Third, they spent a lot of time trying to convince you that their competition, like ChatGPT, is bad. Now, I don’t disagree – using an LLM to generate content is generally not a good idea – but any business that has to resort to attacking popular competition on their homepage doesn’t have much to go on.
It’s also ironic to me that they claim anyone using the same tool will get the same results and that theirs is somehow better when, well, look at those examples up top again. It’s the same stuff. Real “pot calling the kettle black” hours here.
I will say that Speedwrite dunks on ChatGPT for “having NO knowledge of [the subject] at all!” That’s true since ChatGPT doesn’t know things, but it’s not the same kind of problem they’re presenting it as.
Finally, they tell you to fix errors in the output because they know it can make the same mistakes they insult their competition for making. It’s just covering their butts.
Is Speedwrite Safe for SEO?
Maybe, maybe not.
Here’s the thing: Speedwrite is doing the same thing that many freelance writers do: synthesizing information found from other sources into a technically unique passage of its own.
The difference is that humans can read information from half a dozen sources, gain an understanding of what those sources say, and write their own version that is completely unique. There’s no near-1:1 comparison like there is on the examples Speedwrite gives throughout their site.
Now, if you look around the internet today, you’ll see that a lot of the results you find are basically regurgitating the same things as other, more authoritative sites. There’s still original content being created, but it’s rarer and harder to find.

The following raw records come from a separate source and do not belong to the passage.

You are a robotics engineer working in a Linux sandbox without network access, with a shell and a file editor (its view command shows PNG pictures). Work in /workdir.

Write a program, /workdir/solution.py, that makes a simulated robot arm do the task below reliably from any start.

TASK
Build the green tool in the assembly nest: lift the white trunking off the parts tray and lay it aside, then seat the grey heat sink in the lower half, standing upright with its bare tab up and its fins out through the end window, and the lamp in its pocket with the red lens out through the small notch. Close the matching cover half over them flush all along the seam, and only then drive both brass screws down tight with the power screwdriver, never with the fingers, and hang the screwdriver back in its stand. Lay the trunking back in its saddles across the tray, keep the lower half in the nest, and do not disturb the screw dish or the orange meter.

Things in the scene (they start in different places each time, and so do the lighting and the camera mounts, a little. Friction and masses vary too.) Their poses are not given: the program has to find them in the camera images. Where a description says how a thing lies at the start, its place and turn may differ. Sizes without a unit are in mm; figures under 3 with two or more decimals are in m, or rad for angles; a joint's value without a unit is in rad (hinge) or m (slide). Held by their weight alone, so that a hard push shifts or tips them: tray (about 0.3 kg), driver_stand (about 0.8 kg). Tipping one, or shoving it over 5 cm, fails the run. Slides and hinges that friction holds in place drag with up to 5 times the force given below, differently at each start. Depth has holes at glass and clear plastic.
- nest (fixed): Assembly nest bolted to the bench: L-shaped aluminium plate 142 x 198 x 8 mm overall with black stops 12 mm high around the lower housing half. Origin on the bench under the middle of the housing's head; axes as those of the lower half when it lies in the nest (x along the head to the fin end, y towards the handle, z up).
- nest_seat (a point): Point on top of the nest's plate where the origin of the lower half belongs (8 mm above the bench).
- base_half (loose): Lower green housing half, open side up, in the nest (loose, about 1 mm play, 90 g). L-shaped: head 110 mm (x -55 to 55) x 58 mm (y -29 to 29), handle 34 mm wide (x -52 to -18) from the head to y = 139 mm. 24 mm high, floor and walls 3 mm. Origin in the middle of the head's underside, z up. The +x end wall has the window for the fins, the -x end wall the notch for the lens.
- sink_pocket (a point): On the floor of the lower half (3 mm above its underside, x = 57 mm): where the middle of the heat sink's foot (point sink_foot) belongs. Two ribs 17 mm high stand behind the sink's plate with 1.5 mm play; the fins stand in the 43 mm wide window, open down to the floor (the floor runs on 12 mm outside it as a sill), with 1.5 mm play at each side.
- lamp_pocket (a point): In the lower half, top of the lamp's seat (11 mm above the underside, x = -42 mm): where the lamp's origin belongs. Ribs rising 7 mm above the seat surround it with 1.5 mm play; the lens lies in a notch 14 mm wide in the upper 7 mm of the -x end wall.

Remember how I said that the days of 2011 are coming around again? We’re at a crossroads, and Google will have to make a decision soon enough.
Is Using Speedwrite a Good Idea?
I’m pretty cynical about hastily written content and wary of the risks associated with AI-generated content. As an SEO-minded individual, I acknowledge that I may not be the ideal target audience for Speedwrite.
With that said, I don’t think I would use Speedwrite. It might not be an immediate disaster like some of the more obvious article spinners, and it’s certainly not as bad as just copying content, but it’s a far cry from something as original as GPT, let alone human-created content.
Of course, the pricing doesn’t help. $20 per month gets you 6,000 predictions per month. A single prediction is each time you click the button. This post you’re reading now is something like 50 paragraphs. It’s probably enough for most small-scale blogs, but you can chew through it surprisingly quickly if you don’t like the initial output.
I doubt Speedwrite is useful enough yet, honestly. You need to find good source content, copy it, spin it, edit it, and fix it, and all that does is give you a spun article with no unique value. It’s not good enough, not when something like Jasper or GPT is right there, and I don’t even recommend using those without a lot of care.
Have you tried Speedwrite? If so, let me know about it in the comments. I’m always open to being proven wrong, but I’m pretty skeptical here.